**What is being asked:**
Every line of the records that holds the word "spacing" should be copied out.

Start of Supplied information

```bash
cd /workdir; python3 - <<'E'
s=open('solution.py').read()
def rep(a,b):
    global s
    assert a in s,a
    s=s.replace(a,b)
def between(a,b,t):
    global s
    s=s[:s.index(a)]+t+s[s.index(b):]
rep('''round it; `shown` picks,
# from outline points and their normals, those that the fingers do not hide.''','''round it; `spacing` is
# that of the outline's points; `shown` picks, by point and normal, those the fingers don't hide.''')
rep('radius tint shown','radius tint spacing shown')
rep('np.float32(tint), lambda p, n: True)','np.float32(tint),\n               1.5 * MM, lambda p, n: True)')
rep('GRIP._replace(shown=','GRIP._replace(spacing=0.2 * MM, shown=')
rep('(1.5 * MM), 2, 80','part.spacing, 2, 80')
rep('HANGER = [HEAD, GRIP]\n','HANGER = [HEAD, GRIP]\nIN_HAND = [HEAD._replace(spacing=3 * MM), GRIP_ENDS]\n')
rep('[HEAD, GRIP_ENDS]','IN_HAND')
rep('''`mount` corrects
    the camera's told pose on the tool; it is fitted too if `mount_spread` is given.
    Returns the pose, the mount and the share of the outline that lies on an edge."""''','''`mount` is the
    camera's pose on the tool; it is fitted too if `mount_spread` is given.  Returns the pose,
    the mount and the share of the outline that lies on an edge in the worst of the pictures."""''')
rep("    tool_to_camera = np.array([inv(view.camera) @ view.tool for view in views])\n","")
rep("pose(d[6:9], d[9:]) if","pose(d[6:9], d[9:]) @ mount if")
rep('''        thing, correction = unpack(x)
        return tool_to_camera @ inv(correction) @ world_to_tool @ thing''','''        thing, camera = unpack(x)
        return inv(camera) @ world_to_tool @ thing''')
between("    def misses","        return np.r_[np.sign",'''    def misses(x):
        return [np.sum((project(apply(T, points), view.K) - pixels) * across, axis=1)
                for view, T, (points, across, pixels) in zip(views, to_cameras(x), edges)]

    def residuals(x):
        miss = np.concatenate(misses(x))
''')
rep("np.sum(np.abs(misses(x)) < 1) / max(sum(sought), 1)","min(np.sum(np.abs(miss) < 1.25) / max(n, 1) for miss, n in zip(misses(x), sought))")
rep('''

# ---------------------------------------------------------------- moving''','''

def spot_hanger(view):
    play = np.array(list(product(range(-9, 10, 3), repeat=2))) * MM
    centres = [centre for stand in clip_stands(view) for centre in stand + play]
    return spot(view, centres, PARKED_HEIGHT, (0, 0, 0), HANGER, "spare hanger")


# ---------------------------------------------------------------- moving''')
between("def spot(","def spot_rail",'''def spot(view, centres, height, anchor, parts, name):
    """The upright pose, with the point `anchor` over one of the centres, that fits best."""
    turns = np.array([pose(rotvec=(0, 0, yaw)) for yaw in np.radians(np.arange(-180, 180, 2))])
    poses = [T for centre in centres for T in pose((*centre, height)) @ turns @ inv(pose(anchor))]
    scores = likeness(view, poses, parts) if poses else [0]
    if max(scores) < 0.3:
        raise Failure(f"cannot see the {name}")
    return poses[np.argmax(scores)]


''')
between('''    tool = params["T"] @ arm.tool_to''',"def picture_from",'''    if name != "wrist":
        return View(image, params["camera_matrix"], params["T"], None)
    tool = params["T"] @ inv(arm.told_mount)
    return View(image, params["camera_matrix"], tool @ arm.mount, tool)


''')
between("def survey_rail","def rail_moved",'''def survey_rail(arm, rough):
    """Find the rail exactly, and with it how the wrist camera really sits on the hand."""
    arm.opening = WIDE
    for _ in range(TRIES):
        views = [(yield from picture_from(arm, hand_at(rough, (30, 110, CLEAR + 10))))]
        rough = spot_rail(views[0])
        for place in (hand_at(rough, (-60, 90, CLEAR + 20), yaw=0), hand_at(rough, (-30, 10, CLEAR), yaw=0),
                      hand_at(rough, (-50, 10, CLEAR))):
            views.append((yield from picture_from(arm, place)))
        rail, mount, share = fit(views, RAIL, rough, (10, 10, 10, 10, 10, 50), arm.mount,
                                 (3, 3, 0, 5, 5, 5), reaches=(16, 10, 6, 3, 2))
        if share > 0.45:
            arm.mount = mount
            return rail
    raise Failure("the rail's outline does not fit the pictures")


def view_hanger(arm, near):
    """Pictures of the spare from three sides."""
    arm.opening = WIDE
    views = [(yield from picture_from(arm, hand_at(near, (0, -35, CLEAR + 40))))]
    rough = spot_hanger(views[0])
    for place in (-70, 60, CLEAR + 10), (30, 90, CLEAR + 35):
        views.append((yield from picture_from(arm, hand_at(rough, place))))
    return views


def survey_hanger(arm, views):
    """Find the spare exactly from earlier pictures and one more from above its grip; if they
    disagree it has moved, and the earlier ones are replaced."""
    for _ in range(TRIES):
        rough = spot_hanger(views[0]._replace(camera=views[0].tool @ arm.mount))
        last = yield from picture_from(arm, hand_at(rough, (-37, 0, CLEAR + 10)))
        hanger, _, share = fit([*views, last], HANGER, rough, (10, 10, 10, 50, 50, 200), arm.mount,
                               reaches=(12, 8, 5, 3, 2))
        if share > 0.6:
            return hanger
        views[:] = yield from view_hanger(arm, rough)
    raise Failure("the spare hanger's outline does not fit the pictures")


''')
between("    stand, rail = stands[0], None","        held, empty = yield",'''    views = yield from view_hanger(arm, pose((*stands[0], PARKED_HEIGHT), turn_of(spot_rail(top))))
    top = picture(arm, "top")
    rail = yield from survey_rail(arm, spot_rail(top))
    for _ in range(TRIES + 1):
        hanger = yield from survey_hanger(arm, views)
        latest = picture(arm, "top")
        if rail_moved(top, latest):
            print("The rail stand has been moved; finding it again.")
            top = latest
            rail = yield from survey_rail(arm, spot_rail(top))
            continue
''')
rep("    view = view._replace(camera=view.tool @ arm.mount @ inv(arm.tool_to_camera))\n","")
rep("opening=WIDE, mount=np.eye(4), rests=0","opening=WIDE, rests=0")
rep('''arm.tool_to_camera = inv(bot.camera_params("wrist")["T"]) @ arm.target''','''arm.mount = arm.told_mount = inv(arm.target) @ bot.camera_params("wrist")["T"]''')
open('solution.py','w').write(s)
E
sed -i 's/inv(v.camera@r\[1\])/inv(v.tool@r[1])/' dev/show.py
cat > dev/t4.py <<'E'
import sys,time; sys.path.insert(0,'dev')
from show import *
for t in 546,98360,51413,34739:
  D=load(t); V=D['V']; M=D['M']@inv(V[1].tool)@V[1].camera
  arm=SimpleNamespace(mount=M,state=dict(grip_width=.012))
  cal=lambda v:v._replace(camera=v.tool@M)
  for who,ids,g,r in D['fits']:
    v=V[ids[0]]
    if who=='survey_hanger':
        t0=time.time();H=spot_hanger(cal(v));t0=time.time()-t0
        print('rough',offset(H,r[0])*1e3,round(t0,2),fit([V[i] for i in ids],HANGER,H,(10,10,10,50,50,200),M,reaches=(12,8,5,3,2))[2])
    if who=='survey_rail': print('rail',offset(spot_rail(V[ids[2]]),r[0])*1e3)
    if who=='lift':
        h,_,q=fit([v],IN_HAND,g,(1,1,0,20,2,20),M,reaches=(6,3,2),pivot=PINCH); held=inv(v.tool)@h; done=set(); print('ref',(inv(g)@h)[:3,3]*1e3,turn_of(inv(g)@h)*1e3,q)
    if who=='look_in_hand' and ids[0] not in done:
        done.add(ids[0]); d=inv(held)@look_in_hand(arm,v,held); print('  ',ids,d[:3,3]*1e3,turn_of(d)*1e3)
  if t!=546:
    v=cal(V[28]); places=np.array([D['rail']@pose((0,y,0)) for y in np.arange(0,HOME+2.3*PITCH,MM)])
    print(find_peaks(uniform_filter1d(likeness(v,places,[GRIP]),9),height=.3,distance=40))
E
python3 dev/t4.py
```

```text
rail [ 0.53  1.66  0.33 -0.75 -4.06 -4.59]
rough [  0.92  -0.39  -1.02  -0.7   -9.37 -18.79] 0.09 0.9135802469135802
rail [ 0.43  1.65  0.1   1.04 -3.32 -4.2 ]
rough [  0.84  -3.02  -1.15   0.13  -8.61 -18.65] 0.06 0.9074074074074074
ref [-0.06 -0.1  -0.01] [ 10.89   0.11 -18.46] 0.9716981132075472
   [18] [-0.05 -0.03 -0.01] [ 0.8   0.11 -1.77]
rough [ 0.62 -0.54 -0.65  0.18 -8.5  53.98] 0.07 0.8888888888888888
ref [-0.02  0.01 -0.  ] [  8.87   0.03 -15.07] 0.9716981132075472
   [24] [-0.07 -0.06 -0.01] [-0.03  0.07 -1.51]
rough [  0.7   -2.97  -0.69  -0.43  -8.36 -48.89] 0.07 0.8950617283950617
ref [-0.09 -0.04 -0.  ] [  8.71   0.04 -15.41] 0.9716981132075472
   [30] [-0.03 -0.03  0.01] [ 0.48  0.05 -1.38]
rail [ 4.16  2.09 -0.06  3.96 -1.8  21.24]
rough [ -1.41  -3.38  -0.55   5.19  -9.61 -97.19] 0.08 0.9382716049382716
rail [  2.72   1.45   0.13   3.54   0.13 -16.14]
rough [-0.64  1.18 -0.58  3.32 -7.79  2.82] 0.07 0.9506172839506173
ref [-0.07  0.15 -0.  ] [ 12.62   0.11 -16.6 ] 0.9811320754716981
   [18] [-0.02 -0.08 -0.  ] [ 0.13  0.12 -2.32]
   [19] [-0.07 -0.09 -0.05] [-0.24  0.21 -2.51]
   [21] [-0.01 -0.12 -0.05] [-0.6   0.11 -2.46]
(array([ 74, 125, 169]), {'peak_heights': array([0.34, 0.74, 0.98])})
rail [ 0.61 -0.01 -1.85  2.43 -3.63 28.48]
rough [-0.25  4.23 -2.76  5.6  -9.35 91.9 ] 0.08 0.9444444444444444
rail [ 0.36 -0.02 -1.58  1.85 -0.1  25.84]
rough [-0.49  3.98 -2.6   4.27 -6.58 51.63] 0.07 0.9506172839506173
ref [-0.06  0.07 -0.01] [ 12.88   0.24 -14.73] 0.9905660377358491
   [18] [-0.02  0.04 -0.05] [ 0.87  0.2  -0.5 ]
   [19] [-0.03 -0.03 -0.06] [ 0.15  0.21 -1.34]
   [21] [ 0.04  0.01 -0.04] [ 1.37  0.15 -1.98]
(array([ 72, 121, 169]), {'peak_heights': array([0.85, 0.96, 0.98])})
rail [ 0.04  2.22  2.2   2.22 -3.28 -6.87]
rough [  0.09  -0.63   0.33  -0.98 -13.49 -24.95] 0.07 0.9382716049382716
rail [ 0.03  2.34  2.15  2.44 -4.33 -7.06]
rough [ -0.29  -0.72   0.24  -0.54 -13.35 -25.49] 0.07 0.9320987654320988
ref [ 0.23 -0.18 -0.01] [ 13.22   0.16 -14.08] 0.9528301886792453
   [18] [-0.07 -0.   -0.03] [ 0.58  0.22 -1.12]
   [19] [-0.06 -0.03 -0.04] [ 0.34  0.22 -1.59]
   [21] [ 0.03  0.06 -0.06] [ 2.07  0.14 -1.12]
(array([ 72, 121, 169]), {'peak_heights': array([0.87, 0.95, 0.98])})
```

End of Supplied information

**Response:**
# from outline points and their normals, those that the fingers do not hide.''','''round it; `spacing` is
rep('radius tint shown','radius tint spacing shown')
rep('GRIP._replace(shown=','GRIP._replace(spacing=0.2 * MM, shown=')
rep('(1.5 * MM), 2, 80','part.spacing, 2, 80')
rep('HANGER = [HEAD, GRIP]\n','HANGER = [HEAD, GRIP]\nIN_HAND = [HEAD._replace(spacing=3 * MM), GRIP_ENDS]\n')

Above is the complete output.